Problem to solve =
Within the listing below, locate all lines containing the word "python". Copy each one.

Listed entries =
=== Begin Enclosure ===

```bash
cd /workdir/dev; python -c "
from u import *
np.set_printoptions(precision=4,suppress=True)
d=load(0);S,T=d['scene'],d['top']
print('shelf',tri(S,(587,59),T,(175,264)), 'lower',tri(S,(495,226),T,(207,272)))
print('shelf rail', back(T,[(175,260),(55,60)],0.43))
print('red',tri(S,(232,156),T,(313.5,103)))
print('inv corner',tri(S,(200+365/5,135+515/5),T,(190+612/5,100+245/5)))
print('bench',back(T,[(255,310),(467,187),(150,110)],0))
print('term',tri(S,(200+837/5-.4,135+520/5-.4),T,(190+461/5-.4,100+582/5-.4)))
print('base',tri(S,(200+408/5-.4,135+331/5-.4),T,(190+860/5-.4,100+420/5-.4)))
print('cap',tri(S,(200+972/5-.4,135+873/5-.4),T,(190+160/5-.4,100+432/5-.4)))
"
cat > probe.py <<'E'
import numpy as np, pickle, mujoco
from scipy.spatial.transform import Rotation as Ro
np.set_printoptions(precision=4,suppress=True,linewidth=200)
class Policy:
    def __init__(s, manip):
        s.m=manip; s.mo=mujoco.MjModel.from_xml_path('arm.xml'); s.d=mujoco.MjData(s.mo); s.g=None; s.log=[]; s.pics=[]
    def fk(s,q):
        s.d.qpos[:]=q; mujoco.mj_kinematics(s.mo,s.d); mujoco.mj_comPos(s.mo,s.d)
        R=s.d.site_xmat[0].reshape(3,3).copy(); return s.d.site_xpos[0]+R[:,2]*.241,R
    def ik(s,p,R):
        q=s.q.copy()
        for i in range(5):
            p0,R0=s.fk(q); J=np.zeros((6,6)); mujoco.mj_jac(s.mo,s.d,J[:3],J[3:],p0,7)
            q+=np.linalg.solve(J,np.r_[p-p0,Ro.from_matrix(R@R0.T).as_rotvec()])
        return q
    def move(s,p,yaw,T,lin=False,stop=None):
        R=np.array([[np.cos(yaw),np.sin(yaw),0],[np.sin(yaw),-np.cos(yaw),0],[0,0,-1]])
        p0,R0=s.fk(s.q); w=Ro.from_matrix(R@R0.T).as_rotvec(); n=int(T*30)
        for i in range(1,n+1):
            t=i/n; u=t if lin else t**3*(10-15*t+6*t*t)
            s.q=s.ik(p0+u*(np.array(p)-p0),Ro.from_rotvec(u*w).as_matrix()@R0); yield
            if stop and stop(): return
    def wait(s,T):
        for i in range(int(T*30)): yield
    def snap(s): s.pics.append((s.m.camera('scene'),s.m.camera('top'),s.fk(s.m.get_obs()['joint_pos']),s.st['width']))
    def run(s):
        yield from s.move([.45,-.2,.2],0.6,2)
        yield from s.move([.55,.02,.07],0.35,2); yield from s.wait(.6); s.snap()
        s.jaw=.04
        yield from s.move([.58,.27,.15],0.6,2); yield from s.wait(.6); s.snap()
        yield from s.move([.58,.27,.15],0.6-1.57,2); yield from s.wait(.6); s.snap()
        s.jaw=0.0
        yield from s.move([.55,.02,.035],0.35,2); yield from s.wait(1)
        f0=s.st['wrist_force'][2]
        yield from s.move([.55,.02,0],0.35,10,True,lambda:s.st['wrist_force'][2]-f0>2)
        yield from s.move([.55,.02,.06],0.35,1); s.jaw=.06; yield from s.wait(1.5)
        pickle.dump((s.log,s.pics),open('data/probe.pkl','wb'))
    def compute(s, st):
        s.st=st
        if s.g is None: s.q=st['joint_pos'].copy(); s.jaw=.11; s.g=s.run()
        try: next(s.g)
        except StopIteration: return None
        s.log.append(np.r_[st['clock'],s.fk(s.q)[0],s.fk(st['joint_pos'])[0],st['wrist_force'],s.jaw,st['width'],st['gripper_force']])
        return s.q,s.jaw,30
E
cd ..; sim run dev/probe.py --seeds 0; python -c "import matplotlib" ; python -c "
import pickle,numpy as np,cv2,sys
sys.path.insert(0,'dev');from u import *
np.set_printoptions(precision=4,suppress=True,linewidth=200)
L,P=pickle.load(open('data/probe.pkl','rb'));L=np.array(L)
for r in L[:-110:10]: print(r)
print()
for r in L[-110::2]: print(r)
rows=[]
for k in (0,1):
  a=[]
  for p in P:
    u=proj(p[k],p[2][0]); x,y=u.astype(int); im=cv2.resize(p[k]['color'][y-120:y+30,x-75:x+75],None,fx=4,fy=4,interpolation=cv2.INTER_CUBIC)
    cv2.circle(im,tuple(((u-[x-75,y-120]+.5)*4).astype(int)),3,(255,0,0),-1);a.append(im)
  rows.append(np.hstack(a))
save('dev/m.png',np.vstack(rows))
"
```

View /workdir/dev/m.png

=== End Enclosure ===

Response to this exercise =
cd /workdir/dev; python -c "
cd ..; sim run dev/probe.py --seeds 0; python -c "import matplotlib" ; python -c "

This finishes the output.